By God’s grace, we’ll likely make it through another winter, warm inside, even though I get behind.
Hi Marty , so sorry i only just came across your post , I have a a couple of inverters that have lasted me for years now , what i would ask is , what do you need to run ? if its motors with high start up loads or air conditioners i would recommend getting a LF ( low frequency ) style inverter preferably one with a toroidal that has all the chocks to keep idle time consumption down a minimum if you don’t get one with a toroidal transformer and just the normal E type they tend to use up a bit more power in standby .
If anyone is considering buying a top brand inverter and i mean the type that costs thousands of $$ and you know your way round a circuit board i would suggest spending a few hours reading about what some very smart people have done .
The Inverters that i have are called PowerJacks , now if you google that you will see video’s from many years ago when they were junk with video’s of people showing you how to fix them with sledge hammers luckily they watched the internet and set out to build a very reasonable LF version .now days they build a modular system and they are well worth looking at .
if its a hybrid inverter you can not go past these MPP Solar , they make a lot of very good units and are world wide i think so split phase 120 /240 what ever you want , they are great units and now days other company are doing copy knock off of them .
this is a AU site but they will have other country’s
Such a cosy house, @bsoutherland.
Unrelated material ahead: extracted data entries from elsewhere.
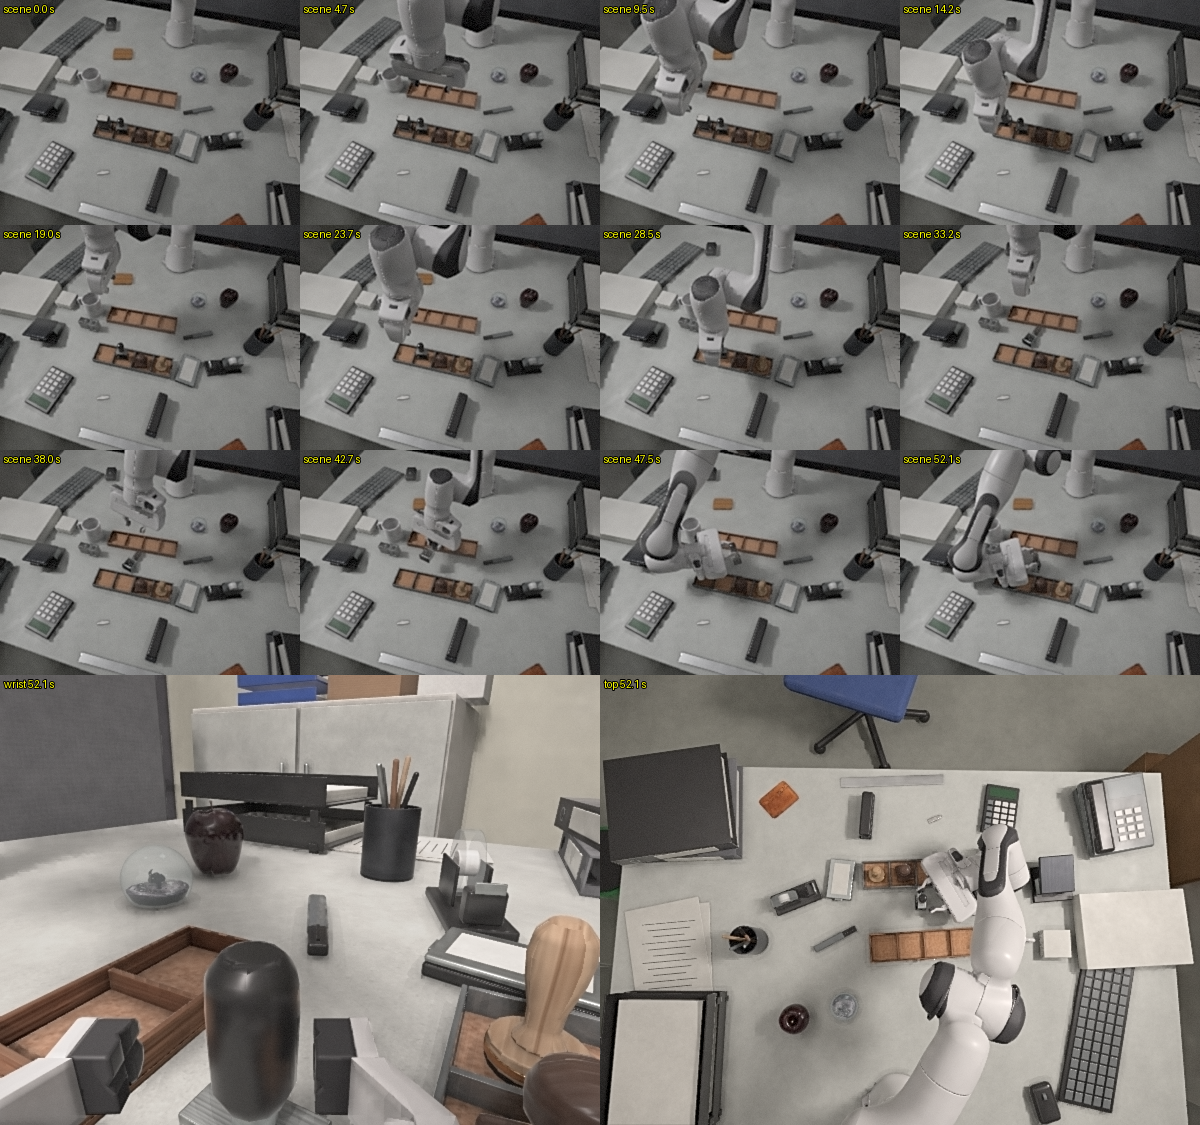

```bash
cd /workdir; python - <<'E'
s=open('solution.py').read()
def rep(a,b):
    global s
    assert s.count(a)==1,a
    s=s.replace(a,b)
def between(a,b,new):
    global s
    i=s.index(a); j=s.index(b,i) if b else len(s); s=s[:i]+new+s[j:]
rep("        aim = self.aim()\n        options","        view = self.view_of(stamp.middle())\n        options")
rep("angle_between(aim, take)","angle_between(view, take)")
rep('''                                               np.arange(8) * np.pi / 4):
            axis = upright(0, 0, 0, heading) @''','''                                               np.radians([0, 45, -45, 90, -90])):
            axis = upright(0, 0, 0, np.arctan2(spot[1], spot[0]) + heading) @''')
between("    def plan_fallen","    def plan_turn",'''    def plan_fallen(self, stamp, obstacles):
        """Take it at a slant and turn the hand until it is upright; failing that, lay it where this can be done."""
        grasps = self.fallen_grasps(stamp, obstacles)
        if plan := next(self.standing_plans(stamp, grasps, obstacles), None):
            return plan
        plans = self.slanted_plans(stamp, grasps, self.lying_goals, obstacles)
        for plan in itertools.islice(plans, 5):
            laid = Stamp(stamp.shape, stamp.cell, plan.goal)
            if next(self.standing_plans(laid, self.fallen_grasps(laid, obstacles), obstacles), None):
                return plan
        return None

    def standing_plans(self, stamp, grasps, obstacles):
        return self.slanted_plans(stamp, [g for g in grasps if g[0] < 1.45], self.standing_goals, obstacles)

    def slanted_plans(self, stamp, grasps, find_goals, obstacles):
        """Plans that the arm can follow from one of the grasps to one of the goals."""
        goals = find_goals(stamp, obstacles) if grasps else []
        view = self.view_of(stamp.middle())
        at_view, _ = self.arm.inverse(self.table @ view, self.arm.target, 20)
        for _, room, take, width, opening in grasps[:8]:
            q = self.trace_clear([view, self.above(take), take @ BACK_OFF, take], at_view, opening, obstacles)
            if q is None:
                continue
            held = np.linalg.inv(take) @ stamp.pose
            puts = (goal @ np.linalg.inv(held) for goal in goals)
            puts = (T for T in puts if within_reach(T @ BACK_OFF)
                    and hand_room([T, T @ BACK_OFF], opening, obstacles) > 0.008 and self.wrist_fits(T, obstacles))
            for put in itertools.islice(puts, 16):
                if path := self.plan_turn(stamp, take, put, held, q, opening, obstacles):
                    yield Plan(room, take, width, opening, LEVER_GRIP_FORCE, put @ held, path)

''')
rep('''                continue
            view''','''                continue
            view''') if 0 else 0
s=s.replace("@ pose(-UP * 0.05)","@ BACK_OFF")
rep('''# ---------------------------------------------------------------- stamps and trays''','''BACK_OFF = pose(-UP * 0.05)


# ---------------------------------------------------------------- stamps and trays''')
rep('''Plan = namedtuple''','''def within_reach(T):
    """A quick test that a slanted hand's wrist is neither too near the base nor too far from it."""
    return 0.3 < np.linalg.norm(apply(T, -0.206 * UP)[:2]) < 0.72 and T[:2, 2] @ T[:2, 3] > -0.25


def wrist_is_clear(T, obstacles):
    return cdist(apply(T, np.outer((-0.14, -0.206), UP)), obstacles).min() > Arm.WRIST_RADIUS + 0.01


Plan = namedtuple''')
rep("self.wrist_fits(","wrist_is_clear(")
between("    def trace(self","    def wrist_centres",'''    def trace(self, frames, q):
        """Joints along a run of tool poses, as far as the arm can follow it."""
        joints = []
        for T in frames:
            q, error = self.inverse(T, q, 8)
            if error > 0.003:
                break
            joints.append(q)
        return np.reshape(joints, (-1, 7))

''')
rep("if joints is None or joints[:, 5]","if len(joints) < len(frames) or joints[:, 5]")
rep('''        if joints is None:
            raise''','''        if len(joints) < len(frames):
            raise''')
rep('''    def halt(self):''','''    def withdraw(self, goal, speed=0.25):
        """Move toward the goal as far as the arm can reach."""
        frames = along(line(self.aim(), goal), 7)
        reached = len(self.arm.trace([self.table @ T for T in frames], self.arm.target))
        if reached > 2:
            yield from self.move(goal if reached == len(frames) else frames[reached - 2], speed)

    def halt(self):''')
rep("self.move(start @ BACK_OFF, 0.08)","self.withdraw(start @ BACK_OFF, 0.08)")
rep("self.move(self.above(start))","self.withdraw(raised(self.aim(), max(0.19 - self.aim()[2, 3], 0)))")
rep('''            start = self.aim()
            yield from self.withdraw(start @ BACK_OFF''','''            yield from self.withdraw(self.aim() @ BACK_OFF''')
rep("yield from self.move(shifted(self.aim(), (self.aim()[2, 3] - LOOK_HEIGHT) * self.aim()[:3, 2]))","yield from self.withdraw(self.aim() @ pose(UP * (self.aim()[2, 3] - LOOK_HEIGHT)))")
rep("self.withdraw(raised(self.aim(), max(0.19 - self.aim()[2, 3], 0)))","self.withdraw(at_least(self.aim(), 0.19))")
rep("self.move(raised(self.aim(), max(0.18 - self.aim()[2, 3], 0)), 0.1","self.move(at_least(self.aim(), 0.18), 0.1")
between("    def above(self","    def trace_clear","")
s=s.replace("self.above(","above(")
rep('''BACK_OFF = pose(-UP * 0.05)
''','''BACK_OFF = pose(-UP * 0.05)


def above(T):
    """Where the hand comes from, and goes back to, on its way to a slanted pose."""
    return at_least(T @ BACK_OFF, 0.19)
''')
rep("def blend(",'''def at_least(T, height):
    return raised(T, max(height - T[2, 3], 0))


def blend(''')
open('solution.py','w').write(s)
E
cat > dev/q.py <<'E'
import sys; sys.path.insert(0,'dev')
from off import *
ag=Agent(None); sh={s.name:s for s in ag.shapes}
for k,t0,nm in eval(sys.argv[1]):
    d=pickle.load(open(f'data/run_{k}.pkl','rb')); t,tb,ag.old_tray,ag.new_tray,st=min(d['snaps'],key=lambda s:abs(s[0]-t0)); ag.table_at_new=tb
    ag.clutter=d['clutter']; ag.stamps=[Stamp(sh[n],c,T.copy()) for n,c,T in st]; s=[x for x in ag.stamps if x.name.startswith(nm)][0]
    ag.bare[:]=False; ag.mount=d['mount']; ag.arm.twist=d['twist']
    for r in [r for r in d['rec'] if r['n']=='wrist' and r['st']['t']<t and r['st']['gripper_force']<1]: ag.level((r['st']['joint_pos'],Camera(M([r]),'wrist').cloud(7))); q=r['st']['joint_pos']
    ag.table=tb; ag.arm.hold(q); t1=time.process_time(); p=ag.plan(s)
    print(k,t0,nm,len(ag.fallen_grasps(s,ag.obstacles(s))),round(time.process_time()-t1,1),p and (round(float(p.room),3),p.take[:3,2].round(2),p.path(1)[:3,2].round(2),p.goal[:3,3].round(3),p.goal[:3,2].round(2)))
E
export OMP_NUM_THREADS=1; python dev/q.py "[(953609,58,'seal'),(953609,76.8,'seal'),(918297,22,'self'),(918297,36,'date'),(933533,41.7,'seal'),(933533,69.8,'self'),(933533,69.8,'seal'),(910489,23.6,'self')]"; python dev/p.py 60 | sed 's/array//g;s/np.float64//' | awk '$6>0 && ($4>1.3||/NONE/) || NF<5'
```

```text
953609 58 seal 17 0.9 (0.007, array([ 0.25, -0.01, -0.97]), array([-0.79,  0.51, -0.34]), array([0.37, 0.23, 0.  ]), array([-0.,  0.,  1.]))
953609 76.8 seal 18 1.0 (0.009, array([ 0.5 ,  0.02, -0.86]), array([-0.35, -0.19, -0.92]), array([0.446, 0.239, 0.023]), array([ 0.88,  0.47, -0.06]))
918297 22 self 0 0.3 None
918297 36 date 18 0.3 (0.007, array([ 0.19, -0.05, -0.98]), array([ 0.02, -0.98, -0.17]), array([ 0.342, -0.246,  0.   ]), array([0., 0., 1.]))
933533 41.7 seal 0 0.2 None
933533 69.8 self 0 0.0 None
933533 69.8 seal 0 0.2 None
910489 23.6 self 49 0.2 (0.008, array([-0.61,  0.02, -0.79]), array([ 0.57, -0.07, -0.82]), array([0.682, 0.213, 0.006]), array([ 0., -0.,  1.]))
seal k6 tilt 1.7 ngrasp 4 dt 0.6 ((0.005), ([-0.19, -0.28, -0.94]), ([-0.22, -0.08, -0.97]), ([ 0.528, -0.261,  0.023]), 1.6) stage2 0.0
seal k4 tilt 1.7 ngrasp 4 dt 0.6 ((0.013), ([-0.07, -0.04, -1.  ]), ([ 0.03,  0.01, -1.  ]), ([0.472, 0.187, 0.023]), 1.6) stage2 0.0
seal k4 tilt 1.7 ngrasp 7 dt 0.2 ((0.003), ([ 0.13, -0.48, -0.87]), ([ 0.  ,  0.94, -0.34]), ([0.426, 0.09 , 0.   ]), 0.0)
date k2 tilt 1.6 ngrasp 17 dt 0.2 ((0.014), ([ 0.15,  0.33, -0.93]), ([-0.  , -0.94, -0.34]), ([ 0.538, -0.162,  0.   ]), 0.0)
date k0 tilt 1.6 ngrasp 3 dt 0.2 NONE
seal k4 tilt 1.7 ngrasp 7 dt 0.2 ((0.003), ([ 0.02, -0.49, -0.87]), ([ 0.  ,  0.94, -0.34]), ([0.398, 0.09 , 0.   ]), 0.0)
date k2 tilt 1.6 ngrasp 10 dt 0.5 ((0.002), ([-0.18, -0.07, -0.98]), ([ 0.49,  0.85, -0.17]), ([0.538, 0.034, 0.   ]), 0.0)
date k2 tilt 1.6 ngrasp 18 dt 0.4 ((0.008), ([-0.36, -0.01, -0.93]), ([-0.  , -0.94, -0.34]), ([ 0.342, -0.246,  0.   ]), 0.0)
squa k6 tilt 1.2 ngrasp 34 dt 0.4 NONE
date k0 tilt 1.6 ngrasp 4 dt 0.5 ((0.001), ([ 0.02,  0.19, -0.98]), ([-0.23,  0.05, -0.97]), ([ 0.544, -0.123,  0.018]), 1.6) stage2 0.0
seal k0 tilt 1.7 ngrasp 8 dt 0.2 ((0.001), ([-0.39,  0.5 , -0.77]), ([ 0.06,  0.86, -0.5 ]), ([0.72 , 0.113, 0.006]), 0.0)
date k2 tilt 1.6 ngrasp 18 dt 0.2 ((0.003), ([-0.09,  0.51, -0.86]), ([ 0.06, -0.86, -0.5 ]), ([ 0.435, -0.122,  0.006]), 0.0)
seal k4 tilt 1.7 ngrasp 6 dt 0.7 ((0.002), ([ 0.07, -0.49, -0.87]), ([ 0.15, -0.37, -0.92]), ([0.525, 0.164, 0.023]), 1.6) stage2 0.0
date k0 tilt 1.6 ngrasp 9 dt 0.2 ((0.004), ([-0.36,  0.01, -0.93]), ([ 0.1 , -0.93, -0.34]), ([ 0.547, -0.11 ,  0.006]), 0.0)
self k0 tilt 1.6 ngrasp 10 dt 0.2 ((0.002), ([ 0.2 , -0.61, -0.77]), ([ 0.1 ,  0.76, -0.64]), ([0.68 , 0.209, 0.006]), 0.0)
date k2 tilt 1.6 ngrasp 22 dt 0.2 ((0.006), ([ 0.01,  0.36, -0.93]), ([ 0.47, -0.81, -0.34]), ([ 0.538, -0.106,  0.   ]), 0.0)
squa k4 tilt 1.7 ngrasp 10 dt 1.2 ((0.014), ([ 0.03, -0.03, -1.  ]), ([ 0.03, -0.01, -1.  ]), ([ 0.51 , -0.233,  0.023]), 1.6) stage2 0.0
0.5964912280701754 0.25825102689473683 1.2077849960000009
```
I dream all my life for such one.
I wish you all a very happy thanksgiving
And you too, sir! ! !
Thanks Dave, no worries! I was looking at some cheap mobile inverters to replace an extremely cheap auto store type 400W modified sine wave inverter. I have that one on a microhydro turbine and it does everything I need it to do except start a refrigerator. Mostly, I need it for LED lighting, computers and a refrigerator - emergency stuff. Aliexpress sells a lot of true sine wave mobile inverters and I was looking at some of those, as opposed to a more expensive made for solar power designed one like the MPP.
I am leery of these inverters because I know a guy here in Chile that bought one of those Chinese inverters in 2008 and had it fail on him. He is an electrical engineer and he took it apart, diagnosed a huge number of design issues, fixed them, and finally got it working somewhat. Interestingly, it was a PowerJack too. The guy is a true renaissance man and is really fascinating. He wrote it up on his web site:
Of course this was 15 years ago and as you say a lot has changed.